Earlier, an inquiry into allegations of lax security at the Maryland research centre found evidence that more than two dozen potentially dangerous samples had been missing. The lost specimens included the microbe that causes anthrax and the ebola virus. Investigators said that unauthorised anthrax research was taking place at weekends and evenings in February 1992. The discoveries, which have only now come to light, were made by army investigators 10 years ago. Analysts say these revelations add weight to an increasingly popular theory - that last year's attacks were carried out by a current or former scientist at the Maryland centre. No progress The Federal Bureau of Investigations has made little progress in tracing the source of the anthrax-tainted letters and is set to offer a new $2.5m reward - double the existing reward.

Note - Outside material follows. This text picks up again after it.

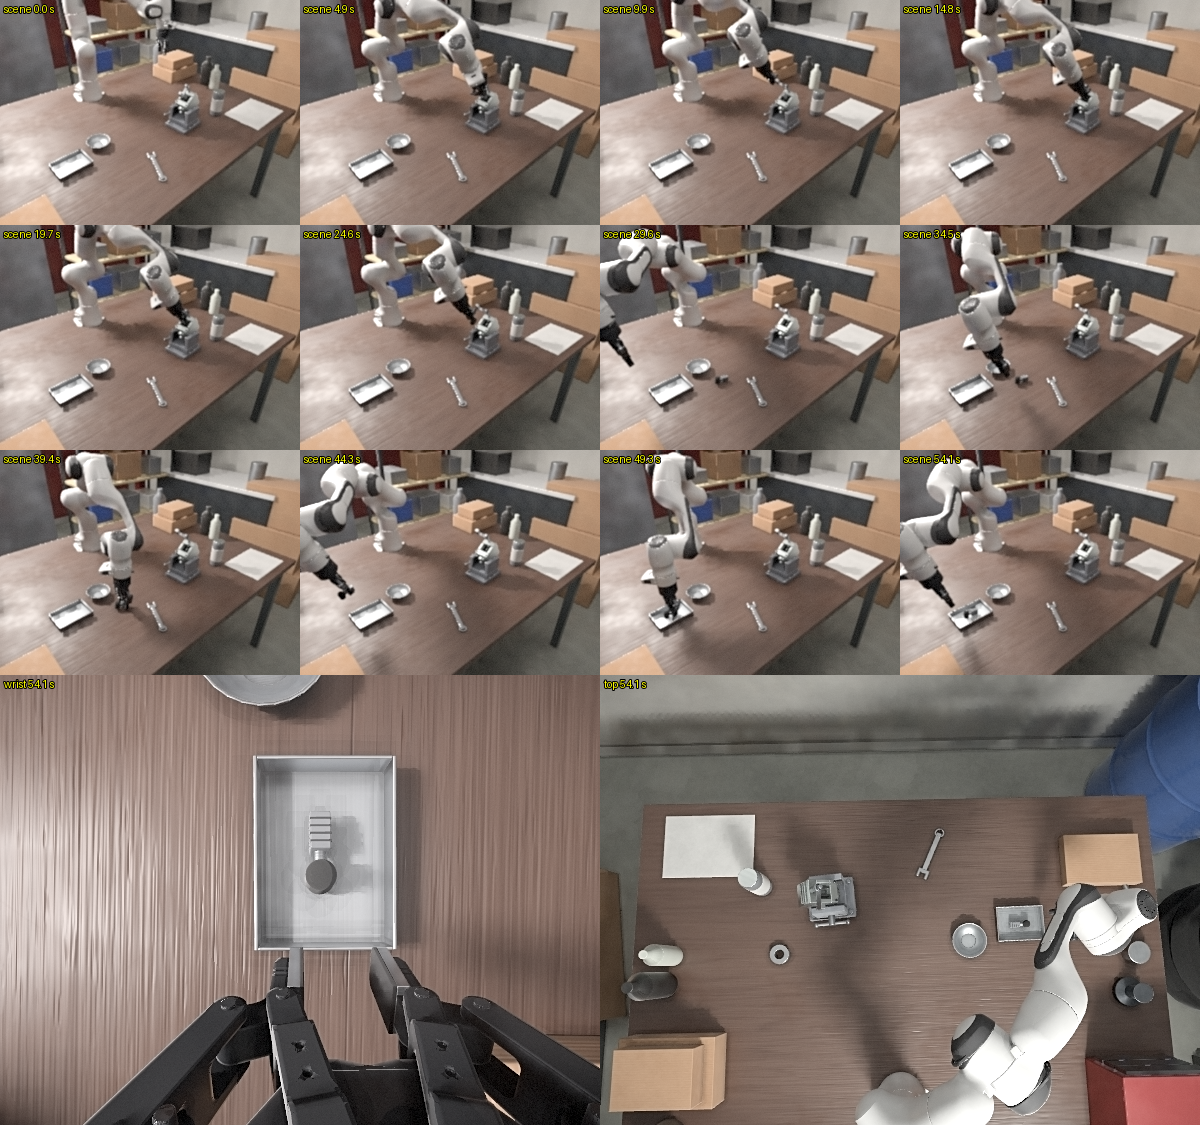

More than 5,000 environmental samples were taken during the clean-up of the Hart Building, which involved fumigation with a powerful gas, hi-tech vacuums, foam and liquid cleansers. Twenty-eight congressional employees were exposed to the bacteria in the letter postmarked Trenton, New Jersey, but officials say none of them contracted the disease. "I feel completely safe," Senator Daschle said on Tuesday, returning to the building. "It's good to be back."